Let schools nurture both body and mind
On Feb. 24, our governor laid out a spectacular agenda for taking Maryland's schools from best in the country to best in the world ("O'Malley sets goals for schools," Feb. 25).
To his "seven key goals," however, I would add an eighth: Better prepare students for achieving and maintaining a healthy lifestyle.
Throughout their lives, children should be physically active, eat a healthy diet and refrain from smoking. All of these are learned and controllable behaviors, but they have to be taught early in life and there must be opportunities provided for children to practice and reinforce the learned behaviors.
The American Heart Association and its partners in the Maryland Healthy Schools Coalition urge Gov. Martin O'Malley, the State Board of Education, the state superintendent of schools and the General Assembly to work toward the goal of providing every student in prekindergarten through grade 12 with a daily comprehensive physical education/physical activity program of one hour or more and ongoing age-appropriate health education courses that include segments on diet and nutrition and tobacco-use prevention and cessation.

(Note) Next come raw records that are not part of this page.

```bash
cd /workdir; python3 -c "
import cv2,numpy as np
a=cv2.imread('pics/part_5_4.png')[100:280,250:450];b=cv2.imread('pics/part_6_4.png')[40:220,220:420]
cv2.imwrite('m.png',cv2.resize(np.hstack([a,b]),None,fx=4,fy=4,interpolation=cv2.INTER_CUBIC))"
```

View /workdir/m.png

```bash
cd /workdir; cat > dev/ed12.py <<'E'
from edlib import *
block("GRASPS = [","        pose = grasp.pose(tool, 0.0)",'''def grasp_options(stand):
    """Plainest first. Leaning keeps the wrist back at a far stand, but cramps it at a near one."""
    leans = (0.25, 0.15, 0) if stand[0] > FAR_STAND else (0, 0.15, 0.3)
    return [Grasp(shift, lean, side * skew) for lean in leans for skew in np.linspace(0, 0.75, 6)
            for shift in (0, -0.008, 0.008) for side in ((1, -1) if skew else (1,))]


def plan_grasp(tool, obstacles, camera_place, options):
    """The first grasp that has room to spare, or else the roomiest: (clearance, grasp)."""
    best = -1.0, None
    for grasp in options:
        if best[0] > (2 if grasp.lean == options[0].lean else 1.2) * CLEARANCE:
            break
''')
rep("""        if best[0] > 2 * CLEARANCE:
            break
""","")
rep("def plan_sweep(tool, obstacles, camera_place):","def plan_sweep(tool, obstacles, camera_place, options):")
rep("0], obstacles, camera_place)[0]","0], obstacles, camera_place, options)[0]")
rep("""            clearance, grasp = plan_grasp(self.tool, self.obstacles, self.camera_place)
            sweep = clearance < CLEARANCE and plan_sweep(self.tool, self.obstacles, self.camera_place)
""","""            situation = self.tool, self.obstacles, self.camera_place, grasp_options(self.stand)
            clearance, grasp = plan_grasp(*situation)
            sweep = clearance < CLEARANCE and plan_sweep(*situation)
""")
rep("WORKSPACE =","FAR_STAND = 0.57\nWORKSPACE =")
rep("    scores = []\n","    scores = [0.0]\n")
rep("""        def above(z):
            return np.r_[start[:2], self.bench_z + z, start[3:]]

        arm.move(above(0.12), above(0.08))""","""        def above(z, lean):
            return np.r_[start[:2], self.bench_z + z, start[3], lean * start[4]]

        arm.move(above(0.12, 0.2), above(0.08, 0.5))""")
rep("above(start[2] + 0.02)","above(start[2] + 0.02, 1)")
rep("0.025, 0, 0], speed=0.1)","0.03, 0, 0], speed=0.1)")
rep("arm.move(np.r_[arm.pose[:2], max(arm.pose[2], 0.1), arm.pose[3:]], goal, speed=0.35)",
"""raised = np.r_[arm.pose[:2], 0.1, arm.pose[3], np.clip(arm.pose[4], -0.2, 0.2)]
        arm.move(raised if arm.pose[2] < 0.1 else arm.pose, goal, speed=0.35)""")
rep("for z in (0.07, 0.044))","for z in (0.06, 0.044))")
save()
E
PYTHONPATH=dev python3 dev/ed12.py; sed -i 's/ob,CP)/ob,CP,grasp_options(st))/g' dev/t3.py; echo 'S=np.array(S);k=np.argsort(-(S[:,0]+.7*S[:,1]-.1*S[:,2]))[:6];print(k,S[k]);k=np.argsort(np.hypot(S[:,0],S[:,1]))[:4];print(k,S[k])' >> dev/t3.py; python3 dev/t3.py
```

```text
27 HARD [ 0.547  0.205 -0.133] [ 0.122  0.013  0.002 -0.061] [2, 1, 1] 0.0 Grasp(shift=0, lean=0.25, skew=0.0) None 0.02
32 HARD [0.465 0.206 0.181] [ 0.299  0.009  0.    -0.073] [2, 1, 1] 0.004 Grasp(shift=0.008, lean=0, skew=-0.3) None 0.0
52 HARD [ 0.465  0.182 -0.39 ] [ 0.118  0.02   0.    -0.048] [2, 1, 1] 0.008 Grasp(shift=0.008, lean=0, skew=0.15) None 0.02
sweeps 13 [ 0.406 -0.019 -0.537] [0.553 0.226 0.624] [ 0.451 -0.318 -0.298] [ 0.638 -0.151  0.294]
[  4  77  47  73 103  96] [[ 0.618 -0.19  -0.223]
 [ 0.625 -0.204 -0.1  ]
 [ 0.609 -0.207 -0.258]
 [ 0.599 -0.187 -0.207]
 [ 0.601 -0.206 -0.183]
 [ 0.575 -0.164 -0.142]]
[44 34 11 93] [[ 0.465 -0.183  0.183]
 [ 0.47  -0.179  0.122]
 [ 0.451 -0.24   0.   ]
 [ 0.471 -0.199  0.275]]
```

Childhood obesity has become an urgent and expensive health problem in Maryland. It leads to adult obesity and is a risk factor for cardiovascular disease, the No. 1 cause of death in our state.
For Maryland schools to become the "best in the world," we all must remember that there is a direct relationship between mind and body.
We cannot afford to nurture one at the expense of the other.
Michaeline R. Fedder, Baltimore
The writer is Maryland director of government relations for the American Heart Association.
Too late to rebid slots initiative
I'm a slots proponent, a horse racing fan and a faithful Democrat. And for those reasons, I am not a proponent of Magna Entertainment Corp., Comptroller Peter Franchot or the Maryland Jockey Club ("Magna loan due today could trigger bankruptcy," March 5).
But in recent weeks, we have all read about the limited success the state has had in the bids for slots parlors.
One can cite a number of factors for the mediocre bid response, but the lousy state of the economy has to be given the yeoman's share of blame, along with a financially crippled operator of racetracks in Maryland.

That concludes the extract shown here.